Another post mentions Abrash's Black Book - an excellent resource.
Edit: As for books on programming Linux: it is a community thing, there are many howto's around; also find a forum, join it, and as long as you act civilized you will get all the help you can ever need.
Right off the bat, I'd say "you're asking too much." From what little experience I've had, I would recommend reading some tutorials or getting a book on either directX or OpenGL to start out. To go any lower than that would be pretty complex. Most of the books I've seen in OGL or DX have pretty good introductions that explain what the functions/classes do.
Once you get the hang of one of these, you could always dig in to the libraries to see what exactly they're doing to go lower.
Or, if you really, absolutely MUST learn the LOWEST level... read the book in the above post.

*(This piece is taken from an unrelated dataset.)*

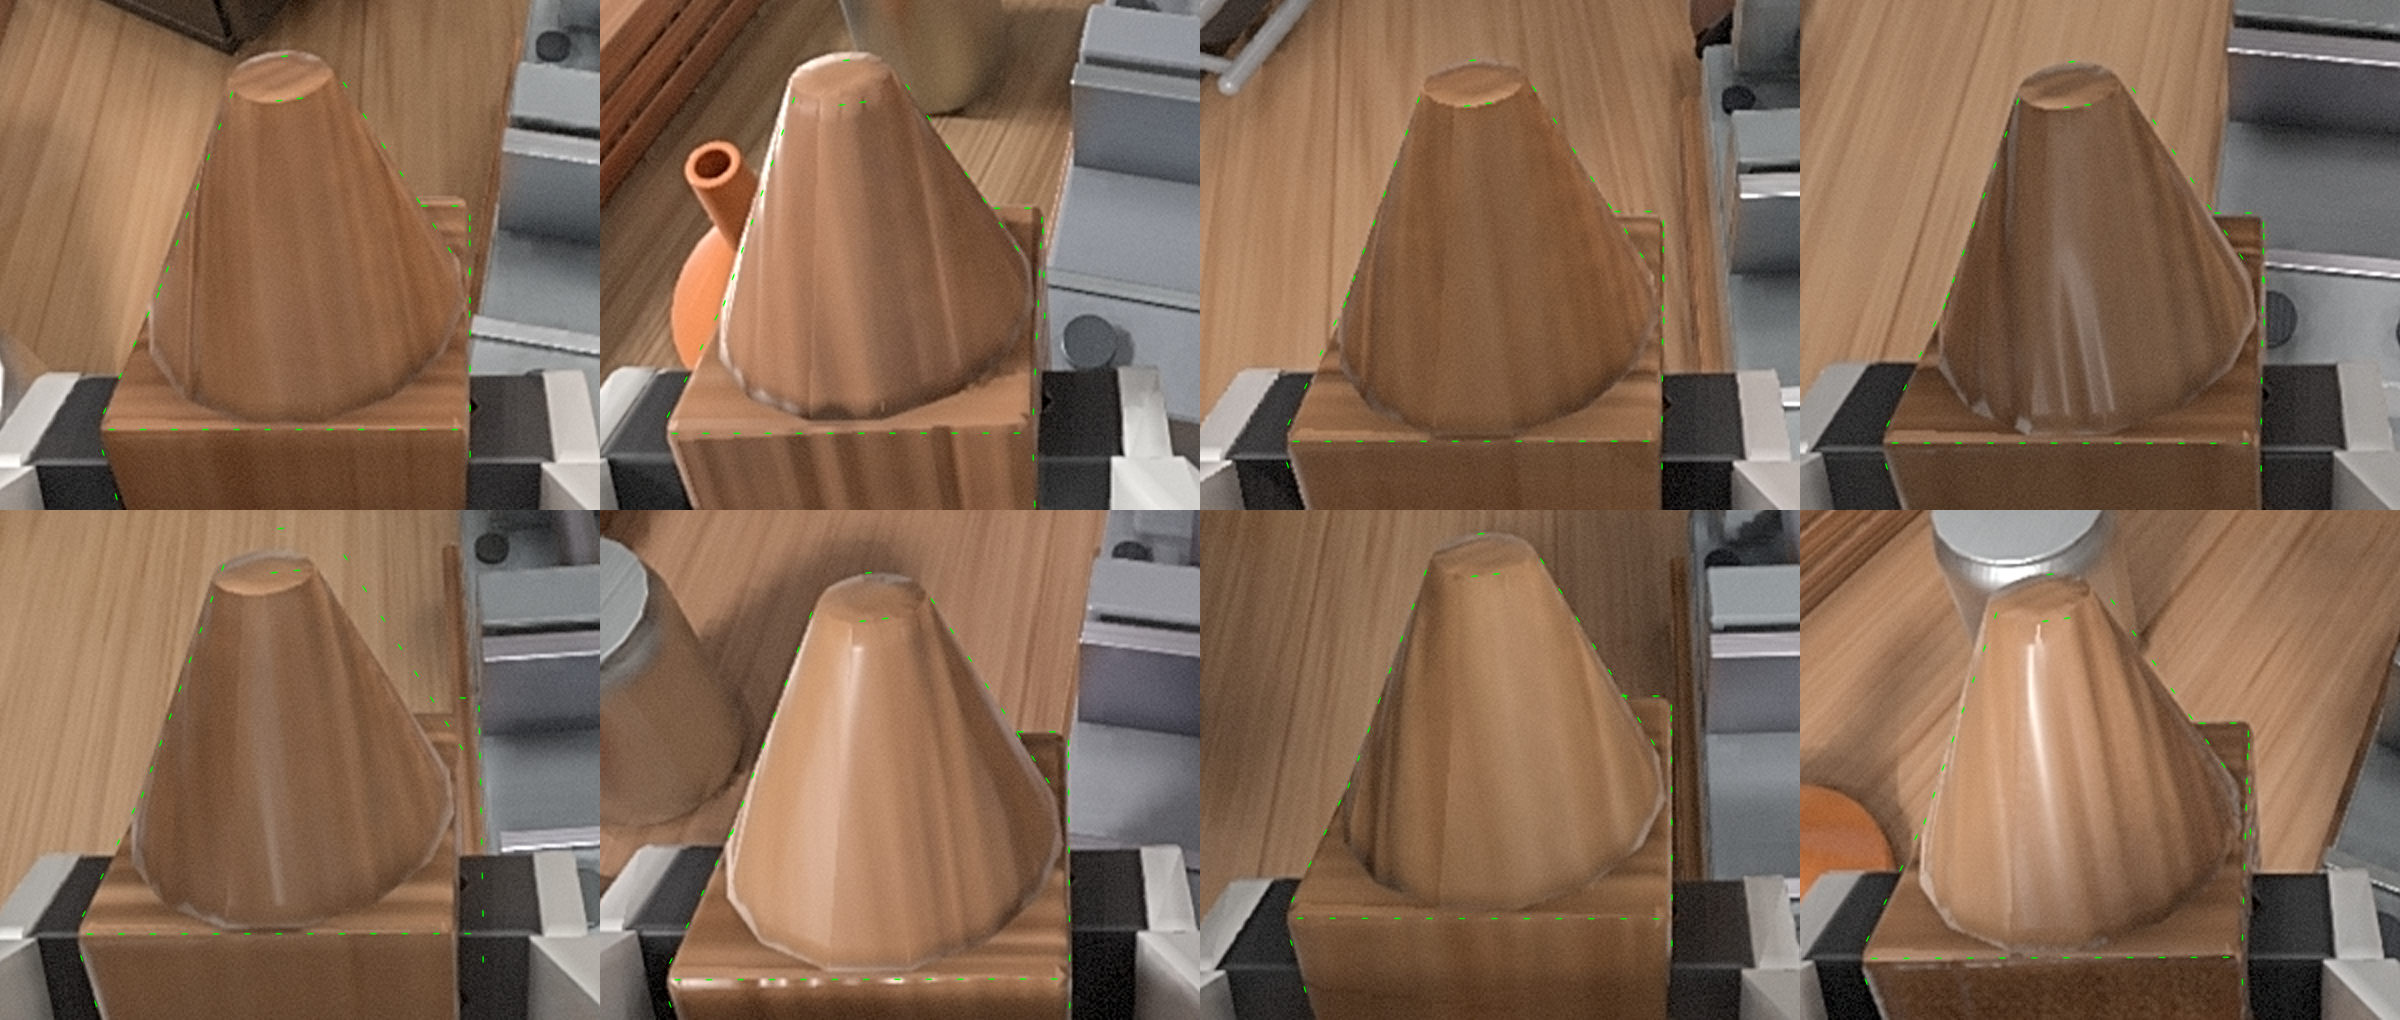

libX11 is the lowest level library for X11. I believe the opengl/directx talk to the driver/hardware directly (or emulate unsupported ops), so they would be the lowest level library.
If you want to start with very low level programming, look for x86 assembly code for VGA and fire up a copy of dosbox or similar.
Vulkan api is an api which gives you very low level access to most if not all features of the gpu, computational and graphical, it works on amd and Nvidia gpus (not all)
you can also use CUDA, but it only works on Nvidia gpus and has access to computational features only, no video output.